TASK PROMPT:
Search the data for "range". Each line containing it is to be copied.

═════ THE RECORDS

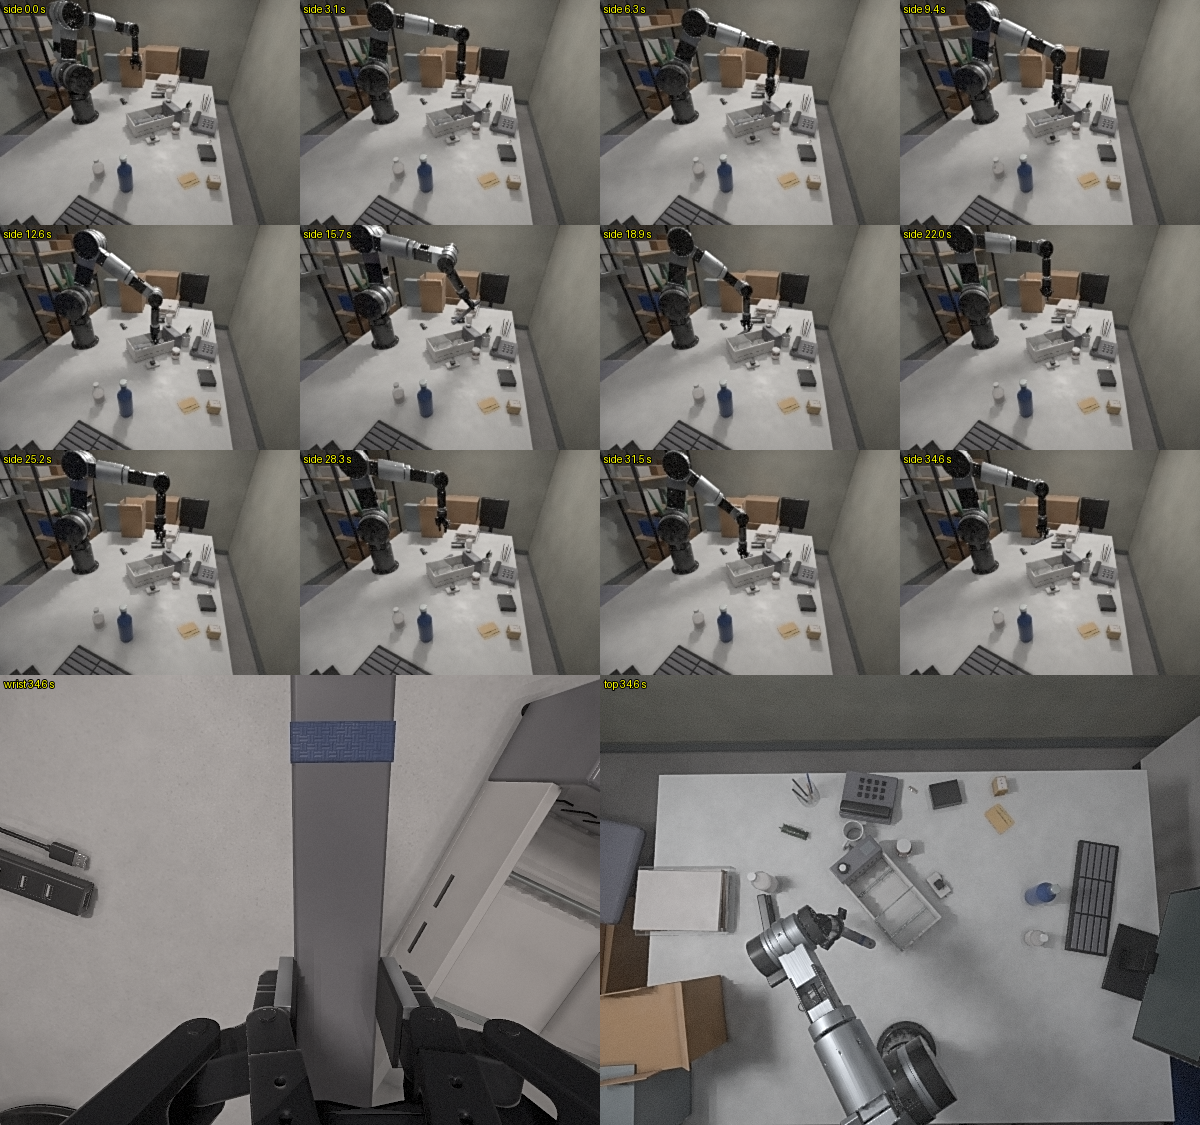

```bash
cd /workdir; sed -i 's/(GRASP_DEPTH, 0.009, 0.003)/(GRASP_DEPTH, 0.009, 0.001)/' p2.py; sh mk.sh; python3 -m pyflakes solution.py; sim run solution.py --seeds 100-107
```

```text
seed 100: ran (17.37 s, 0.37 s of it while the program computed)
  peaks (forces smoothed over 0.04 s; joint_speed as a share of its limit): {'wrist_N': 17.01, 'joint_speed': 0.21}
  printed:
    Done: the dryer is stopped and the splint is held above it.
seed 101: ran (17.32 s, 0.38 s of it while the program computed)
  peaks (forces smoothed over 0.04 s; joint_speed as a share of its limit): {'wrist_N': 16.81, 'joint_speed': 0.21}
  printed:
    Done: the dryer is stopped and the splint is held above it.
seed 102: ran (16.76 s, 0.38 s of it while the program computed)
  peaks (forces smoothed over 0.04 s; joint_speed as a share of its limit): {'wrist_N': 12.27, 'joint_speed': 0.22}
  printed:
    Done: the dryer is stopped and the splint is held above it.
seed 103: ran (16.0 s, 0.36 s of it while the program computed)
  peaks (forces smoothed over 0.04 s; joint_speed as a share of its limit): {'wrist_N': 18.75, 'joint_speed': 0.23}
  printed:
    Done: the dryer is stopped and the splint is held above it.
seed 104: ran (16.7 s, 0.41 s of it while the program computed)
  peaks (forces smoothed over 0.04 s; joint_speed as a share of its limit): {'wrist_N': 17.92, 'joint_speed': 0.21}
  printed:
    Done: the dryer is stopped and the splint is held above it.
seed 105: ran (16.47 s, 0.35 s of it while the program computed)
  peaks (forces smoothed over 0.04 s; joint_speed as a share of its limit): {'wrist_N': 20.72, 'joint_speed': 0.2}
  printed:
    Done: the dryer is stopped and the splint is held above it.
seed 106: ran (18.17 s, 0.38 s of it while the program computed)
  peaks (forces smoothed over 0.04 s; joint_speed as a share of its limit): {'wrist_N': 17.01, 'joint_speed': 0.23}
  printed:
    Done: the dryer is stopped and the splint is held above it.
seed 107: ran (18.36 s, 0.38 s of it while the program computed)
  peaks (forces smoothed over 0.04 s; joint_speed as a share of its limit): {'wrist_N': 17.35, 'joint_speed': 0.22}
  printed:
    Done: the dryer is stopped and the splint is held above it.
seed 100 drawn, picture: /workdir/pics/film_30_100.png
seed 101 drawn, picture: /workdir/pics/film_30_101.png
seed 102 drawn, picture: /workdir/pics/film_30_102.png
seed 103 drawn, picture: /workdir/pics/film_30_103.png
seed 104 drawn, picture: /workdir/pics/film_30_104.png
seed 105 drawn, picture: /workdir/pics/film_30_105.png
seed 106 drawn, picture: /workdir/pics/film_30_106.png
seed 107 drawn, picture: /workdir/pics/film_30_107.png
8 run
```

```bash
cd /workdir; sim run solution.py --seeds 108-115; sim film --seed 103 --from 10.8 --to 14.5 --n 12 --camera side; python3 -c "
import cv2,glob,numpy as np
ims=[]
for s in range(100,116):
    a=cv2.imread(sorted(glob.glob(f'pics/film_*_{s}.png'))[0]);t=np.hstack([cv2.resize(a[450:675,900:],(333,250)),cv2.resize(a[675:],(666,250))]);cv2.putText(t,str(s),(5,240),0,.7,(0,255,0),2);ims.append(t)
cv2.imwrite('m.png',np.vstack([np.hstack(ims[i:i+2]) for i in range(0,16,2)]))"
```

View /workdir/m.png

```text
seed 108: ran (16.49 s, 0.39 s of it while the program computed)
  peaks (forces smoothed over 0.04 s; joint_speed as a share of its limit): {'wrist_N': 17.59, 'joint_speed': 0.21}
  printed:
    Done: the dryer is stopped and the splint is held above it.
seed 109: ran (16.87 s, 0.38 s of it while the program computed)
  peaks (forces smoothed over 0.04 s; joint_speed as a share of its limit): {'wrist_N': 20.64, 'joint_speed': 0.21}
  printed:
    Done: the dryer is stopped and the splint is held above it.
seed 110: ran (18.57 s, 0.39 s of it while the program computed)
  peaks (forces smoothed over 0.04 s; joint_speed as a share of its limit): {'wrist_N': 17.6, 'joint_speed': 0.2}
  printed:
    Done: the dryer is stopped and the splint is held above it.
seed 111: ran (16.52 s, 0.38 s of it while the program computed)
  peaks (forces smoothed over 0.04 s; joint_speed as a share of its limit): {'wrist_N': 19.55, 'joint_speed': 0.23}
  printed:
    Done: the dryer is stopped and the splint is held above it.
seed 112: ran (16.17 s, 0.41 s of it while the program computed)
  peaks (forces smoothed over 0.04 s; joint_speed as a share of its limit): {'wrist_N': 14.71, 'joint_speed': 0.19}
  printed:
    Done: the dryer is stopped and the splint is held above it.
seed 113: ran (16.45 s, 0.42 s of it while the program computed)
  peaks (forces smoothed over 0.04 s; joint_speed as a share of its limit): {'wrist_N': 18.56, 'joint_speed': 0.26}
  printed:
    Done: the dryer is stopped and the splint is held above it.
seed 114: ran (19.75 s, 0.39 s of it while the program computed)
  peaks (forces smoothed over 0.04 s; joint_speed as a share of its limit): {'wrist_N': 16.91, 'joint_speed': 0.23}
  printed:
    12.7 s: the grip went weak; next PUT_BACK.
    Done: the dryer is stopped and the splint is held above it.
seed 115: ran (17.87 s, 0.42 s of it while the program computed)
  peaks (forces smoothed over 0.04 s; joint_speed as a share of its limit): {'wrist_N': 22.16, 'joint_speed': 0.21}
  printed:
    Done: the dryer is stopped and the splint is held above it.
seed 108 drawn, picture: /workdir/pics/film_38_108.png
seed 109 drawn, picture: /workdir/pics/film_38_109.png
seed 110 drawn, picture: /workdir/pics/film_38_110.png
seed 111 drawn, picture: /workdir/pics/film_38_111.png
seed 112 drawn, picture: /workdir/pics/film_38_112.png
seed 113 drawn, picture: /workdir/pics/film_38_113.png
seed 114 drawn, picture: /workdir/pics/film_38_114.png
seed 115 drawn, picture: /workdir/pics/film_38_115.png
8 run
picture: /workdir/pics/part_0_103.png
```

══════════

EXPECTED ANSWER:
for s in range(100,116):
cv2.imwrite('m.png',np.vstack([np.hstack(ims[i:i+2]) for i in range(0,16,2)]))"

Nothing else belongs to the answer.